The end of the Viking age was marked by the conversion of the Vikings to Christianity and the assertion of royal power over unruly subjects. By the eleventh century Denmark and Norway were conventional kingdoms much like others in Western Europe. The growing power of the kings can be seen in this massive fortress in Denmark built by Cnut, who was also king of England.
It was not until the end of the tenth century that Viking armies attacked England again. This time they were not individuals or groups of raiders acting on their own initiative but organized armies, led at first by Olaf Tryggvason of Norway and later by Svein and his son Cnut, kings of Denmark. They all hoped to use the wealth of England to establish their authority in their home kingdoms and indeed Cnut ended by making England, not his native Denmark, the real centre of power. In 991 Olaf defeated the East Anglians under the ealdorman Byhrtnoth at Maldon in Essex, a defeat commemorated in one of the greatest AngloSaxon poems. Olaf's triumph enabled him to return to Norway with a massive 22,000 pounds of silver and establish himself as king (and build, as we have seen, the great ship, Long Serpent). Other rulers saw the easy pickings which were to be had from England under the feeble rule of Ethelred, nicknamed the 'Unready' (which actually means badly advised).

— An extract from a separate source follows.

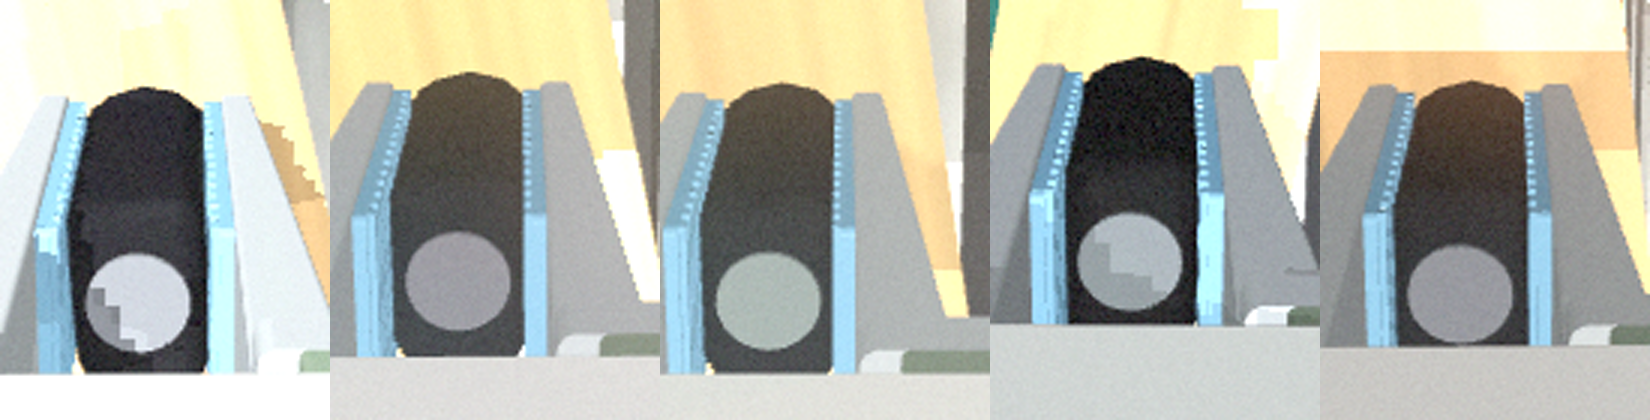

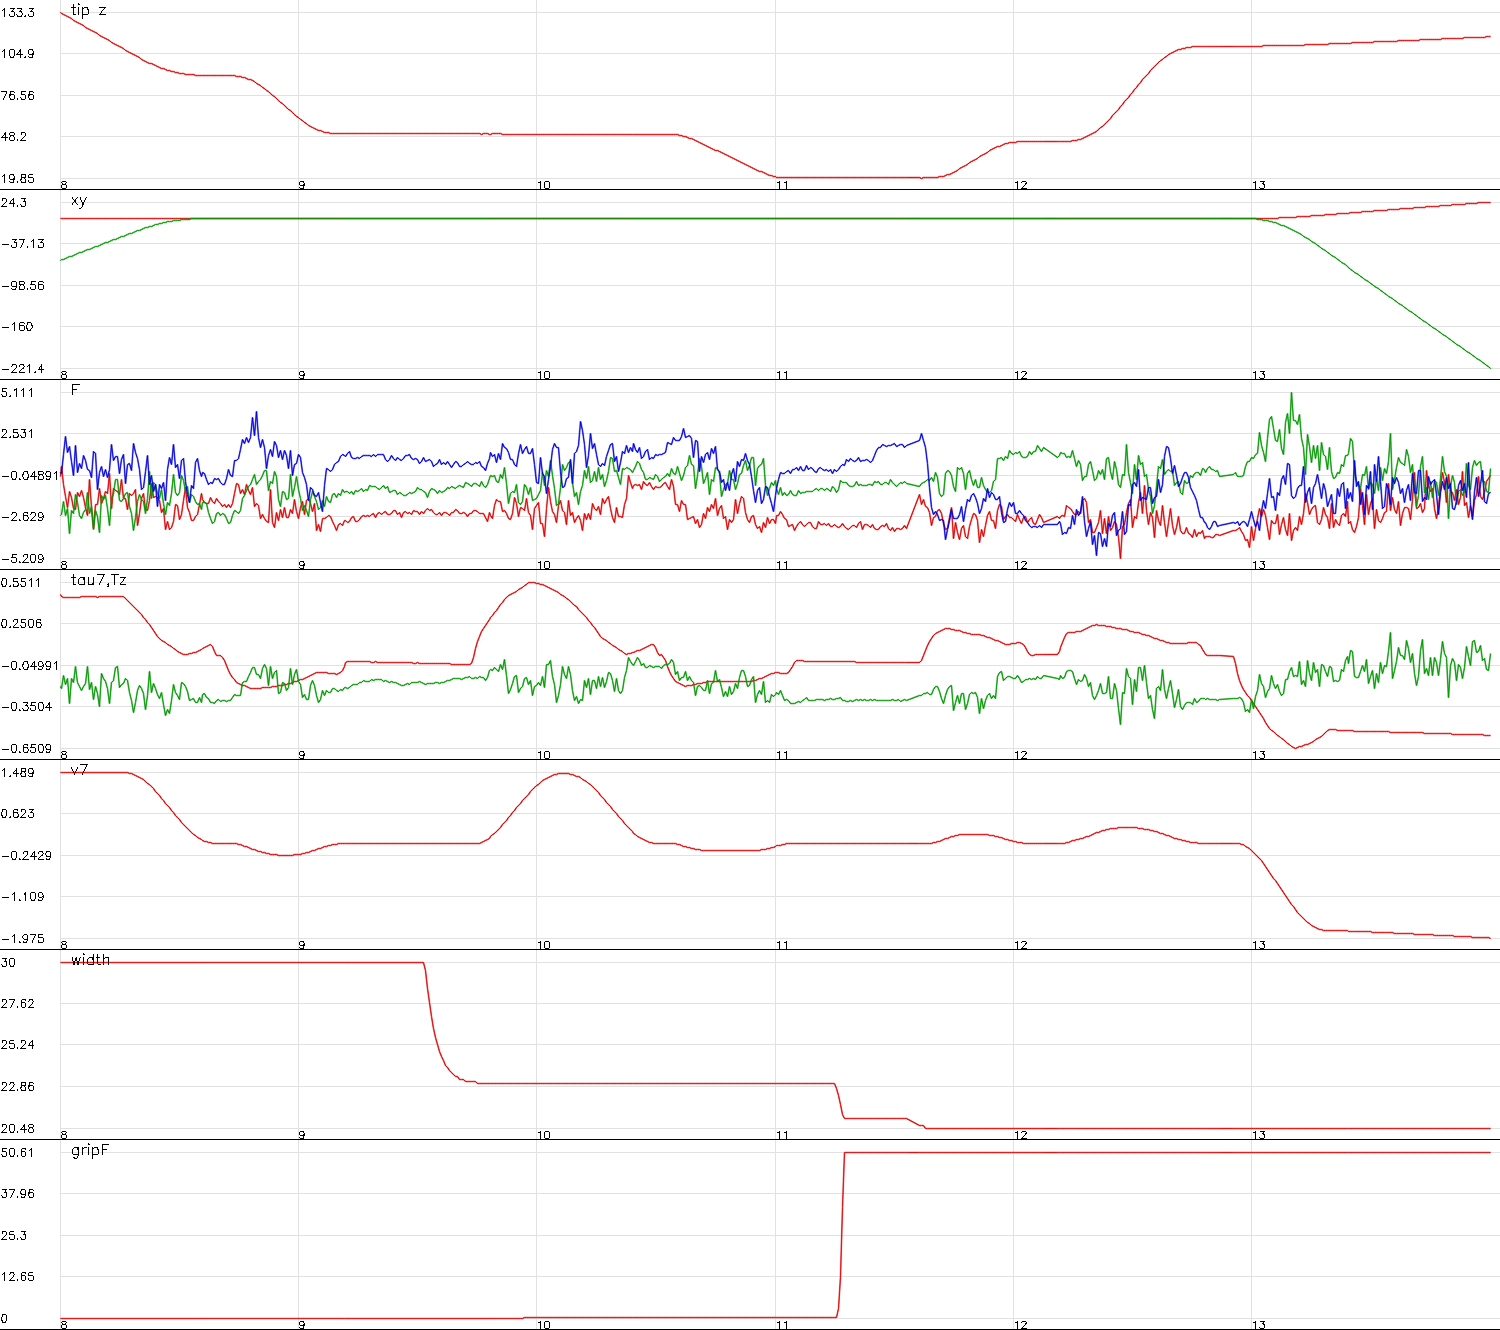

The new enemy was Svein Forkbeard of Denmark, who had first raided England as an ally of Olaf of Norway. He attacked again in 1007, at first merely taking Danegeld and then returning home. By 1013, however, he seems to have decided on a policy of the conquest of the whole kingdom. In this he was aided by many Anglo-Saxons, who felt that his strong rule would be preferable to the chaos they were currently enduring. Svein died in 1013 and was succeeded by Cnut who had himself crowned and who turned out to be one of England's greatest kings. But by this time he and his men could hardly be described as Vikings. Rather, he was a Christian monarch with a strong army, a chancery and all the trappings of settled government: the Viking age was over.
Heroic memories and ideals lived on and we will leave the Vikings with the heroic image of Cnut's fleet setting out for England:
The king Cnut, bidding his mother and brother farewell, again sought the bounds of the encircling shore where he had gathered a brilliant show of two hundred ships. Indeed there was so great a supply of arms that a single one of those ships could have furnished weapons in the greatest abundance if all the rest had lacked them. For there were so many types of shields that you would have thought that the hosts of all nations were at hand. Further, there was such elegant decoration on the keels that to the dazzled eyes of observers viewing from a distance, they seemed to be made of flame rather than of wood. For if at any time the sun mingled with them the radiance of its beams, here would flash the glitter of armour, there the fire of the hanging shields; burning gold on the prows, gleaming silver in the varied decorations of the vessels ... What adversary could gaze upon the lions, terrible in the glitter of their gold, upon the men of metal, menacing with their gilded brows, upon the dragons flaming with refined gold, upon the bulls threatening slaughter, their horns gleaming with gold - all these on the ships - and not feel dread and fear in the face of a king with so great a fighting force? Moreover, in this great armada, none among them was a slave, none a freed-man, none of low birth, none enfeebled by age. All were noble, all strong in the power of maturity, all fully trained in any type of warfare, all of such fleetness that they despised the speed of cavalry.
This was perhaps the high point of the seaborne armies that had conquered and ravaged much of western Europe for two centuries; but their weaknesses were to be cruelly exposed by the mailed Norman knights at Hastings in 1066.